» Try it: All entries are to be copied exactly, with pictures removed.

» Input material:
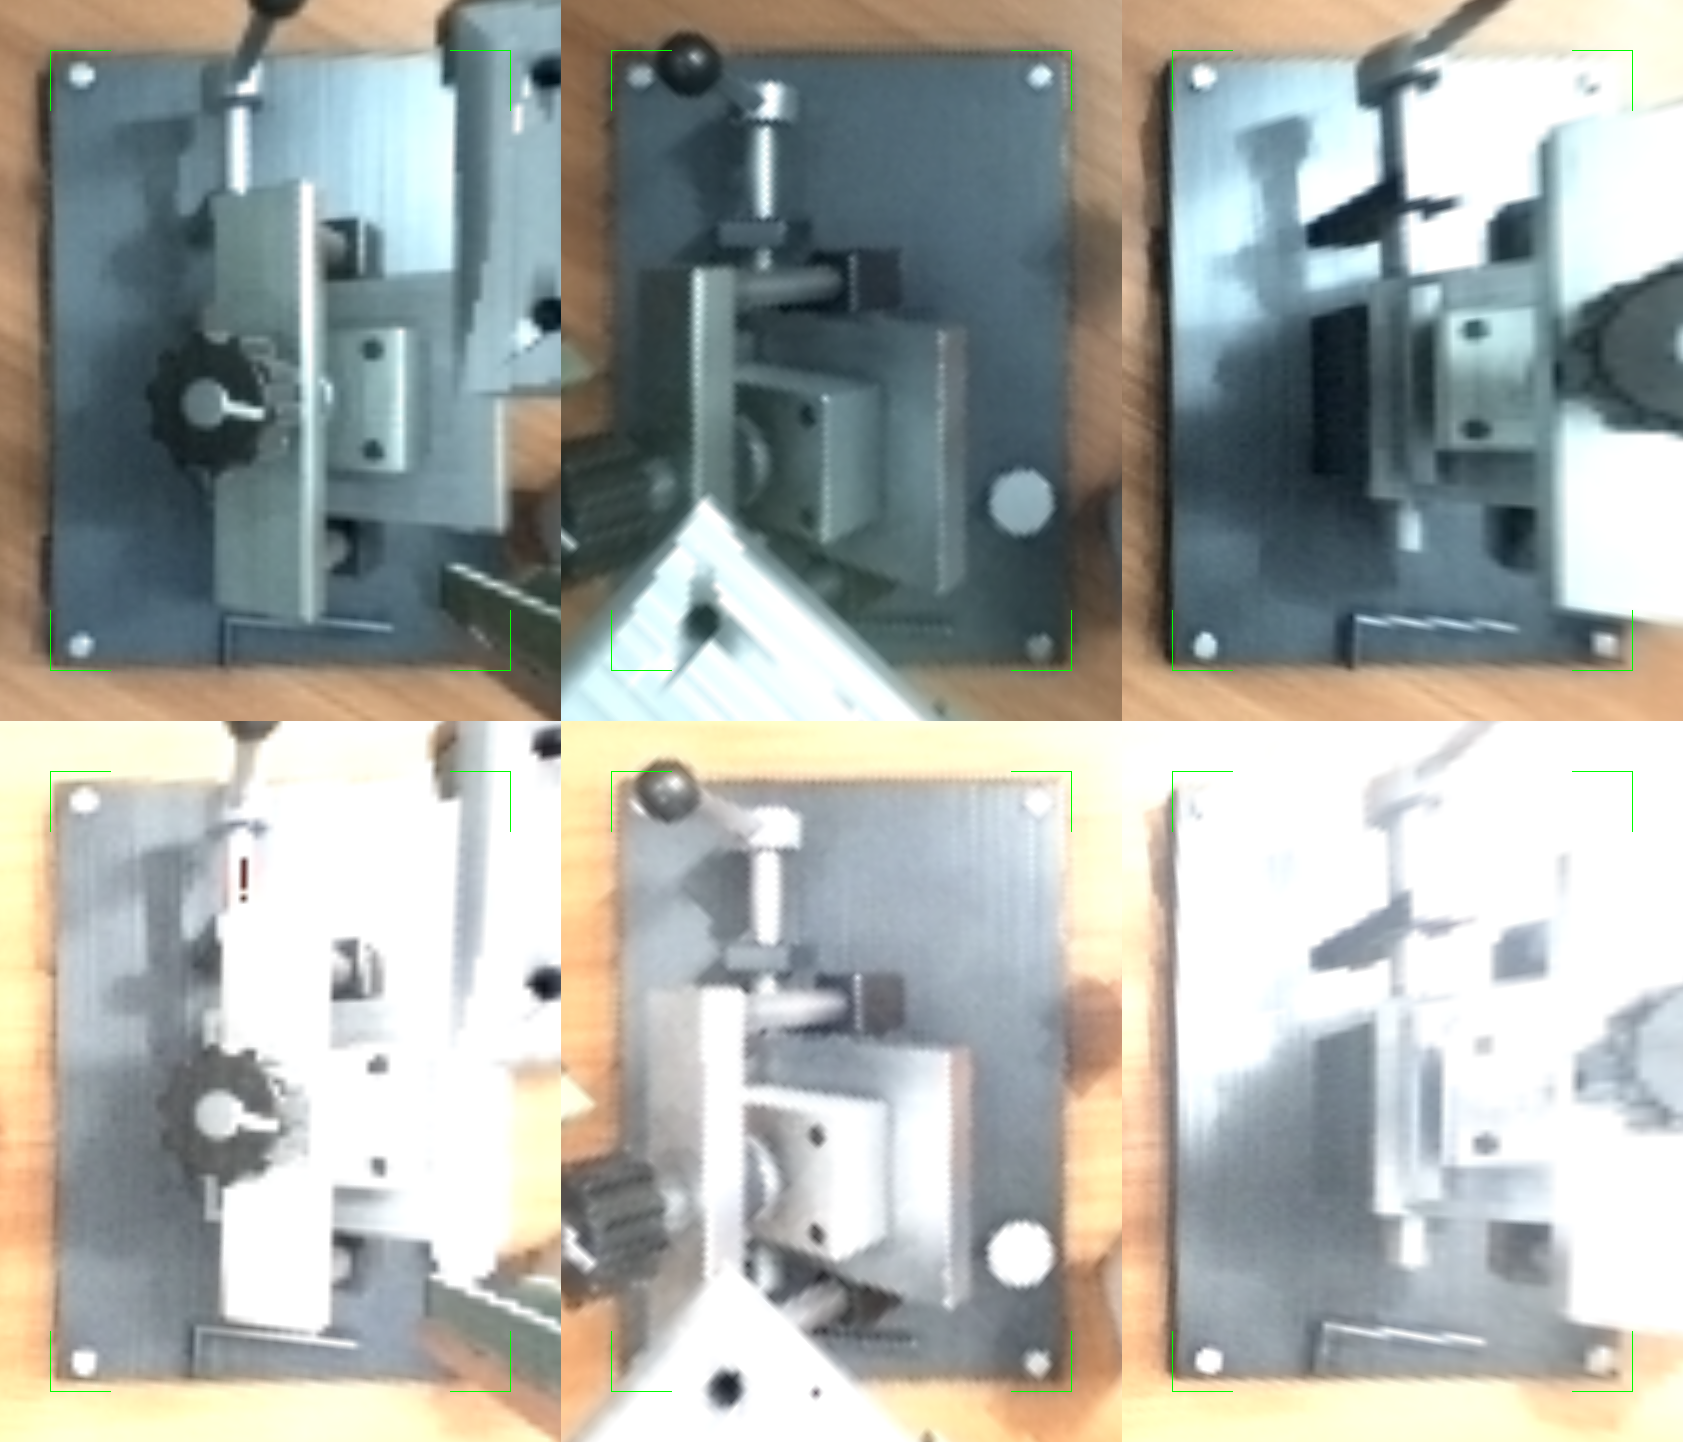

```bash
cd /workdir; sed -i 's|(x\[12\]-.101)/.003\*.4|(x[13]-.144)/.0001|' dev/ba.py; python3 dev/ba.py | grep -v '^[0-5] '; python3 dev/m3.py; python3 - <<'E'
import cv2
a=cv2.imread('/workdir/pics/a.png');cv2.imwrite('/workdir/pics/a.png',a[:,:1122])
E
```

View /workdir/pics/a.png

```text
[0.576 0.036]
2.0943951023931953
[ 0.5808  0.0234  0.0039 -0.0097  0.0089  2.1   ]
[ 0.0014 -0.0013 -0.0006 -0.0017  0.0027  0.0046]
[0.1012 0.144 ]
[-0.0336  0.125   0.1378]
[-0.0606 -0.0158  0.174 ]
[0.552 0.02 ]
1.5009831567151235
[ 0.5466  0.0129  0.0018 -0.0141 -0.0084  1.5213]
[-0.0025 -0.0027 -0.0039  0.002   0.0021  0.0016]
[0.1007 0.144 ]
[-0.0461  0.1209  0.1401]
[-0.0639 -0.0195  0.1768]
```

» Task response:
```bash
cd /workdir; sed -i 's|(x\[12\]-.101)/.003\*.4|(x[13]-.144)/.0001|' dev/ba.py; python3 dev/ba.py | grep -v '^[0-5] '; python3 dev/m3.py; python3 - <<'E'
import cv2
a=cv2.imread('/workdir/pics/a.png');cv2.imwrite('/workdir/pics/a.png',a[:,:1122])
E
```

View /workdir/pics/a.png

```text
[0.576 0.036]
2.0943951023931953
[ 0.5808  0.0234  0.0039 -0.0097  0.0089  2.1   ]
[ 0.0014 -0.0013 -0.0006 -0.0017  0.0027  0.0046]
[0.1012 0.144 ]
[-0.0336  0.125   0.1378]
[-0.0606 -0.0158  0.174 ]
[0.552 0.02 ]
1.5009831567151235
[ 0.5466  0.0129  0.0018 -0.0141 -0.0084  1.5213]
[-0.0025 -0.0027 -0.0039  0.002   0.0021  0.0016]
[0.1007 0.144 ]
[-0.0461  0.1209  0.1401]
[-0.0639 -0.0195  0.1768]
```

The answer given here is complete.